What was he talking about? "First, "Regarding the chemical area, we have indications about a capacity to produce VX and mustard gas." Second, "In the biological area, our evidence suggests -- the evidence suggests that there are significant stocks -- there is the possible possession of significant stocks of anthrax and botulism toxins and the possible -- possibly a production capacity today." Finally, Iraq at present had no long-range missiles, "but we have disturbing indications about the continued determination of Iraq to acquire ballistic missiles with a range exceeding the authorized range of 150 kilometers."

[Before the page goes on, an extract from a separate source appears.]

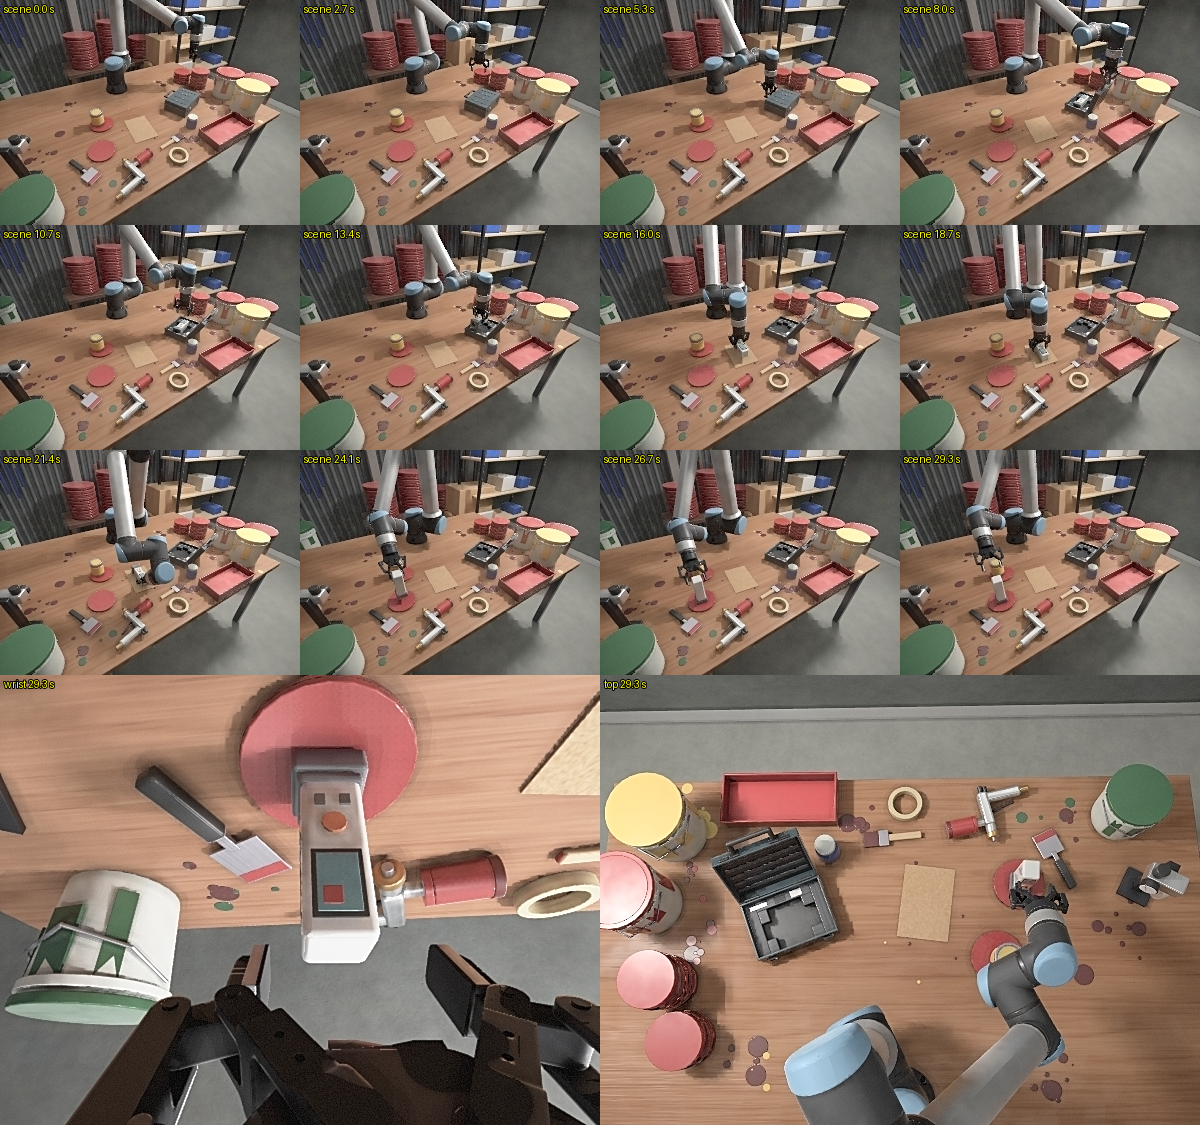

De Villepin made a cryptic comment to his Security Council colleagues that day: "In the nuclear area, we need to fully clarify any attempt by Iraq to acquire aluminum tubes." Many would later say that the Anglo-American fears that such tubes could be used in fabricating weapon-grade uranium were misplaced. But that was not the French view, at least in February.

Recently, the Financial Times, citing U.S. officials, reported that, prior to the Feb. 5 Security Council meeting, French intelligence had acquired some of the tubes in question and, after testing them, had concluded that "they were too sophisticated to have alternative uses."

In sum, if we had listened only to Blix and de Villepin this past winter, we would have had to fear that Saddam already possessed or was trying actively to acquire VX gas, mustard gas, anthrax, botulism toxins, uranium-based atomic bombs and long-range missiles.

Bush and Blair, Blix and de Villepin, were most probably all telling us the truth in January and February: Iraq had built a serious WMD program.

In time, we will learn where it is or what became of it.